By Lee Martin of http://leemartinauthor.com
I remember on New Year’s Eve, when I was a boy, my father’s side of the family would gather for a supper of oyster soup and games of cards—usually either Pitch or Rook. This was in a day when we didn’t have cell phones that took pictures, when we didn’t live in a society that immediately documents every moment. On occasion someone would have an instamatic camera or a Polaroid, so sometimes there would be a few moments frozen in time—people sitting around a kitchen table, cards fanned before them, my cousin reaching out to gather in a trick, or my mother in the midst of conversation, her head tossed back as she laughed.
These days we take countless photos and post them to social media or just leave them on our cameras or erase them, and it seems to me that we’ve made our experiences fleeting and disposable. In the days when photos were fewer, they meant more, particularly for the memoirist who years later studies these pictures for the stories they tell or the ones that they don’t.
When beginning to write a memoir, it’s often a good idea to gather photographs from the time in question. Looking at these pictures not only immerses you in the time period, it also provides an emotional connection between you and the people about whom you’re writing.
Here are some things that can happen while looking at old photos:
1. A photograph can suggest a scene.
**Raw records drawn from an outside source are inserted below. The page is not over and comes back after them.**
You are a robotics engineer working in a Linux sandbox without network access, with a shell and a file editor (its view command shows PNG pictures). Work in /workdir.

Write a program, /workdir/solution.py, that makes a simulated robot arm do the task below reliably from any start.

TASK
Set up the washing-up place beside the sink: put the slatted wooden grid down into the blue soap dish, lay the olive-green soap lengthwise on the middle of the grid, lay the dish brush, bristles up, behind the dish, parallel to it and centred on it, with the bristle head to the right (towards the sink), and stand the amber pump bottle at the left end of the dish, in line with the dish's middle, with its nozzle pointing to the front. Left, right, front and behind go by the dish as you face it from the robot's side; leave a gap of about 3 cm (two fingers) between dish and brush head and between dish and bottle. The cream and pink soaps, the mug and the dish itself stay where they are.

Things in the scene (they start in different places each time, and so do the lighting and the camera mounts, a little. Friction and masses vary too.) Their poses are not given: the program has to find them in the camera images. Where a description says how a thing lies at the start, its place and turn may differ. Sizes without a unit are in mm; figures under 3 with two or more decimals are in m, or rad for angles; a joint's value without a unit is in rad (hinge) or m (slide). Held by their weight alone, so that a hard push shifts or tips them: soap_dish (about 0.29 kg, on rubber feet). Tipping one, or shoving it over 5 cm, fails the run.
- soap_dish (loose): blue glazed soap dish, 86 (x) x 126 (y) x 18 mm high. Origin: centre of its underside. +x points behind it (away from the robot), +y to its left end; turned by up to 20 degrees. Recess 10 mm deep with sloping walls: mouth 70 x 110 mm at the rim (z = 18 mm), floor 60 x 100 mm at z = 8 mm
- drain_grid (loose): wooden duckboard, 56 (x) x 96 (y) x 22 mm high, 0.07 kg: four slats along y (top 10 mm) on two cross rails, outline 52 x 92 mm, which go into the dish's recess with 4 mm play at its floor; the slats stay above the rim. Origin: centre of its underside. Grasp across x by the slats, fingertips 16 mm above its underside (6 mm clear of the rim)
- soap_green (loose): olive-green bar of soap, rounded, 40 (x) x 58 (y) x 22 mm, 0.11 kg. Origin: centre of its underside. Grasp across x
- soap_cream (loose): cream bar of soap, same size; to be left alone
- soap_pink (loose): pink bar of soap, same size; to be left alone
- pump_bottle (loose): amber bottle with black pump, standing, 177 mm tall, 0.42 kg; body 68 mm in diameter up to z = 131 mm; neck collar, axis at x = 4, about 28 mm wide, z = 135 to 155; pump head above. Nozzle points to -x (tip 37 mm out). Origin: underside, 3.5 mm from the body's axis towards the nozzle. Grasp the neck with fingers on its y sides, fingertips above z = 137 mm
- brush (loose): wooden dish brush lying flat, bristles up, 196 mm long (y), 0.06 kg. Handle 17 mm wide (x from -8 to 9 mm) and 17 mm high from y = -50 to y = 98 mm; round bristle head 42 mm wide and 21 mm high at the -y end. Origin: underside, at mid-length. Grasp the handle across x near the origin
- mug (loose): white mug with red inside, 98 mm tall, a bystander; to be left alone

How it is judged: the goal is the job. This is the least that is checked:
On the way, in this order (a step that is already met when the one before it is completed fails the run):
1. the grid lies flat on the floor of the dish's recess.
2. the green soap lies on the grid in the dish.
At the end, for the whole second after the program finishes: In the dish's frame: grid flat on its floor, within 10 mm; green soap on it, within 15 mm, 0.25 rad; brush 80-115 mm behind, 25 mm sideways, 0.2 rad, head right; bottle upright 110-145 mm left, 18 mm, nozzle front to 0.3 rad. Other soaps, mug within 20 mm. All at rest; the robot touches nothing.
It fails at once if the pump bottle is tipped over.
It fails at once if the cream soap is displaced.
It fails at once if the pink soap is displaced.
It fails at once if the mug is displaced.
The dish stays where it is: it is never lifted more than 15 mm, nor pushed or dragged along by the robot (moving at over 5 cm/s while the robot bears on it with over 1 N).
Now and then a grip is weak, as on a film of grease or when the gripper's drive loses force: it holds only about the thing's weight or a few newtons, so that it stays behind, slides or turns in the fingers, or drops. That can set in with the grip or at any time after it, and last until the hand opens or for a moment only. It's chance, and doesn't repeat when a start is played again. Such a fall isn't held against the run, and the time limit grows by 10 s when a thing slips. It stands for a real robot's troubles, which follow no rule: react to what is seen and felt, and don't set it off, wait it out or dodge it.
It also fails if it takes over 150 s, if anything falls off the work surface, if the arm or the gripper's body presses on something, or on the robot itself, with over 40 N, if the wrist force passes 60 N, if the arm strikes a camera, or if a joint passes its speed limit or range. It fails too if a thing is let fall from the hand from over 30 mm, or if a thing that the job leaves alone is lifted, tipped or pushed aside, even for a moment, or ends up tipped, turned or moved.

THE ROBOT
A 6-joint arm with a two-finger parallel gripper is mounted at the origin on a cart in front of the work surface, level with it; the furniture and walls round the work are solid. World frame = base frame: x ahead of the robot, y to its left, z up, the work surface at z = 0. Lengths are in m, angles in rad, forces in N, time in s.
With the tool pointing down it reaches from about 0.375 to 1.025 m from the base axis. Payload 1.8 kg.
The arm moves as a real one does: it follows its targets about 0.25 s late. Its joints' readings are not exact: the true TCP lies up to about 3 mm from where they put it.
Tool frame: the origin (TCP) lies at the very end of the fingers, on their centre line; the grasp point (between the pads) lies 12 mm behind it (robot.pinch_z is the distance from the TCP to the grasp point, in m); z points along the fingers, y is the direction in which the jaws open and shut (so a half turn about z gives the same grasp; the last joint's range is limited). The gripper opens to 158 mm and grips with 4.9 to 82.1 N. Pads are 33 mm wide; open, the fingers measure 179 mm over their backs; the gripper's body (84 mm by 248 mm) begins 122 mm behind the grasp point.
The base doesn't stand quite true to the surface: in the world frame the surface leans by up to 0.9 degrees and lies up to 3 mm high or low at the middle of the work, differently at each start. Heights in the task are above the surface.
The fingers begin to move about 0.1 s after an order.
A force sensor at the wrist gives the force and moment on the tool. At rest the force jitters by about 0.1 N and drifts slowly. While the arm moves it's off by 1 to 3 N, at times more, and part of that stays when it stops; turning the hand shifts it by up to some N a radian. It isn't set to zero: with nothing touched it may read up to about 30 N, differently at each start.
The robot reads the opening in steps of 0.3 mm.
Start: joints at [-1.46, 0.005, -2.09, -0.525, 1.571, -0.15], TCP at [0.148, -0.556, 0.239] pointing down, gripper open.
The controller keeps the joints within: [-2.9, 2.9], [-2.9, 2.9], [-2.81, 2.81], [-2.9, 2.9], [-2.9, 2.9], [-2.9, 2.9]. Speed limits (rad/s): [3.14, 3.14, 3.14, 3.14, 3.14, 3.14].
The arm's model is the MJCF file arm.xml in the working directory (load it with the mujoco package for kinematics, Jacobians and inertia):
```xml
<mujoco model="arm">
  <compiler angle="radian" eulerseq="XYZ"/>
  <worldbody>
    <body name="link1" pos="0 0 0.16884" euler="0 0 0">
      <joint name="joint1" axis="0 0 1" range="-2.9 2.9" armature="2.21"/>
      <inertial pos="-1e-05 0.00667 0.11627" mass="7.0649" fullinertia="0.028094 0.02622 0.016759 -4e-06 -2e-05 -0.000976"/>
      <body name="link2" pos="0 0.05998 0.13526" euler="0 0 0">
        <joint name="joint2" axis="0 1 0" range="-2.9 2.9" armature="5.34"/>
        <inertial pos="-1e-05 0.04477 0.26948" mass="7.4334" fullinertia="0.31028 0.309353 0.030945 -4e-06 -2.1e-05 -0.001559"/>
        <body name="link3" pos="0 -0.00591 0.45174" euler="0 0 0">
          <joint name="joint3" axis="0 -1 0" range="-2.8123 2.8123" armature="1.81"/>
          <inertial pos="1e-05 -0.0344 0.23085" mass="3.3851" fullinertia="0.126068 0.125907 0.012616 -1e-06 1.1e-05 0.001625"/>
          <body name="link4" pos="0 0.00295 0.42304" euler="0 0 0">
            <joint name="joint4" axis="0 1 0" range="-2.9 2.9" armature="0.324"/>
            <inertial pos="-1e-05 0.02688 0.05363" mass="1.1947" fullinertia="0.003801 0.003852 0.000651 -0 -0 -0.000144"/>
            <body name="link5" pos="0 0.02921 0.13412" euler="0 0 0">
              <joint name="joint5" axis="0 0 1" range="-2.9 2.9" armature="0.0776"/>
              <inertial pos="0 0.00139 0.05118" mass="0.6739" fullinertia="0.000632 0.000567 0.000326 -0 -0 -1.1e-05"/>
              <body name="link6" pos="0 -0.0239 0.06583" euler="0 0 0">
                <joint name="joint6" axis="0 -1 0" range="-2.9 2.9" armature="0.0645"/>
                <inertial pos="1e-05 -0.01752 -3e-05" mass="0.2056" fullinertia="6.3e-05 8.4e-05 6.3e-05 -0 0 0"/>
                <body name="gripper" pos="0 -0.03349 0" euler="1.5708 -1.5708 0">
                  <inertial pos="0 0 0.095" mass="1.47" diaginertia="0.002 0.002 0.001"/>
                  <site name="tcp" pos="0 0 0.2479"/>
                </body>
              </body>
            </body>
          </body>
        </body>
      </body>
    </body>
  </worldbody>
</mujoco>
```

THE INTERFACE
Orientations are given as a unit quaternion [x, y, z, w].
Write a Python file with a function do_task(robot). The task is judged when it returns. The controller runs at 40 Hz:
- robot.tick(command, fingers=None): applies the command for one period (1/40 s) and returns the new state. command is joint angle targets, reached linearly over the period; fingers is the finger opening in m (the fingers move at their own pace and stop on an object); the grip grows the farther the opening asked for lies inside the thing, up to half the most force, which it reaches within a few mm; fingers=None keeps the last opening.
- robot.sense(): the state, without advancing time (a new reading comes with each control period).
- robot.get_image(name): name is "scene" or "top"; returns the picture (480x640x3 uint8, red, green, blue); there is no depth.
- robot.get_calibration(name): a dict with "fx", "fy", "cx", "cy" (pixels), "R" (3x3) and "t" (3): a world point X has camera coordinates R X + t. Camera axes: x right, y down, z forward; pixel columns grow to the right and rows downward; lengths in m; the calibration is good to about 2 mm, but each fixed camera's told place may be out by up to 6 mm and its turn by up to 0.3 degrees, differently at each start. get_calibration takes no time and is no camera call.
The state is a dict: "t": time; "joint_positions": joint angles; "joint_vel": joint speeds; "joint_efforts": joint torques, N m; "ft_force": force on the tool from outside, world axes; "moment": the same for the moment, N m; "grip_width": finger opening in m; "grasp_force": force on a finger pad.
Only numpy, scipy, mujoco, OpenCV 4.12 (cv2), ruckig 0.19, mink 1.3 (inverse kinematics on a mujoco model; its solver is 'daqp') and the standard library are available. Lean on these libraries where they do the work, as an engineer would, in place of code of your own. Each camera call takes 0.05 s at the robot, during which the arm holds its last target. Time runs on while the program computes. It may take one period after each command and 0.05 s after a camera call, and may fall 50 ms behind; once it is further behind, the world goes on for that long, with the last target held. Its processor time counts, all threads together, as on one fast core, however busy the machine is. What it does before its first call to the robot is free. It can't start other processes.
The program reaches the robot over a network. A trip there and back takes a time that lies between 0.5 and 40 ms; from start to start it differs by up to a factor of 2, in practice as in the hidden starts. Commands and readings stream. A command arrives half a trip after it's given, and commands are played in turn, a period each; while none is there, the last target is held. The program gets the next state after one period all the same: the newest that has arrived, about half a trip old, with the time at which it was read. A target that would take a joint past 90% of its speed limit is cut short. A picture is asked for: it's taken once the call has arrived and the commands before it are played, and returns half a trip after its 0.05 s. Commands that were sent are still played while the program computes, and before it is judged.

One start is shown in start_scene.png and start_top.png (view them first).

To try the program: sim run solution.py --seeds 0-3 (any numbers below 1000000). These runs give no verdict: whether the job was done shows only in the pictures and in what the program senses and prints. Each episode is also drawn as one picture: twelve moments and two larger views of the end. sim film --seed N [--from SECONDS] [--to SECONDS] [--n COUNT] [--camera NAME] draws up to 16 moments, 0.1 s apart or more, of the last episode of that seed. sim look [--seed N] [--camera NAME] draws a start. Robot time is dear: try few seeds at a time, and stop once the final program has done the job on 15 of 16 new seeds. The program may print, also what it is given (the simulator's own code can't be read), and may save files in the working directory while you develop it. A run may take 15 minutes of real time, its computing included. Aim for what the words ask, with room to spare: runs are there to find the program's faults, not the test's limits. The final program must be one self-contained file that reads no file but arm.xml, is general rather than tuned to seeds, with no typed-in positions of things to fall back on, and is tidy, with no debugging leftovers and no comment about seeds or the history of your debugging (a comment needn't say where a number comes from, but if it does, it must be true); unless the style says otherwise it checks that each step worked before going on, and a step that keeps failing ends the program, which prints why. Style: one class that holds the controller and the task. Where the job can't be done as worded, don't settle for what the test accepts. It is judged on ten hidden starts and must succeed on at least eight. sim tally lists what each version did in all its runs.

You look at the clothes people wore, the way someone held his or her hands, the things on the wall of the kitchen, the radio on top of the refrigerator, the old percolator in the corner, etc., and suddenly from these details people begin to move and talk.
2. A photograph can suggest other scenes. You look at the picture and remember the night of the New Year’s Eve party, and that memory triggers other memories, and the next thing you know you’re constructing a narrative.
3. A photograph can make you curious. Why did your father’s eyeglasses never fit properly? Why didn’t he take the time to get them adjusted? What does that one detail say about the story of your family?
4. A photograph can suggest the secrets your family tried to keep. What does that pained smile on your mother’s face try to cover over? What do you know about her that’s there just below the surface of the photograph?
5. A photograph can carry you forward into the present. What would that New Year’s Eve party be like now if everyone would have been allowed to live and you could interact with them as the adult you are? How does that moment from years ago connect to the person you are now?
For the memoirist, old photos can be keys to making your writing a vivid inquiry into past, present, and future. Meaning resides in those photos. If we start with them, we’ll be well on our way to finding what they contain. Photos can document experience while also sparking our imagination. Take the time to look, to remember, to question, to think, and to imagine.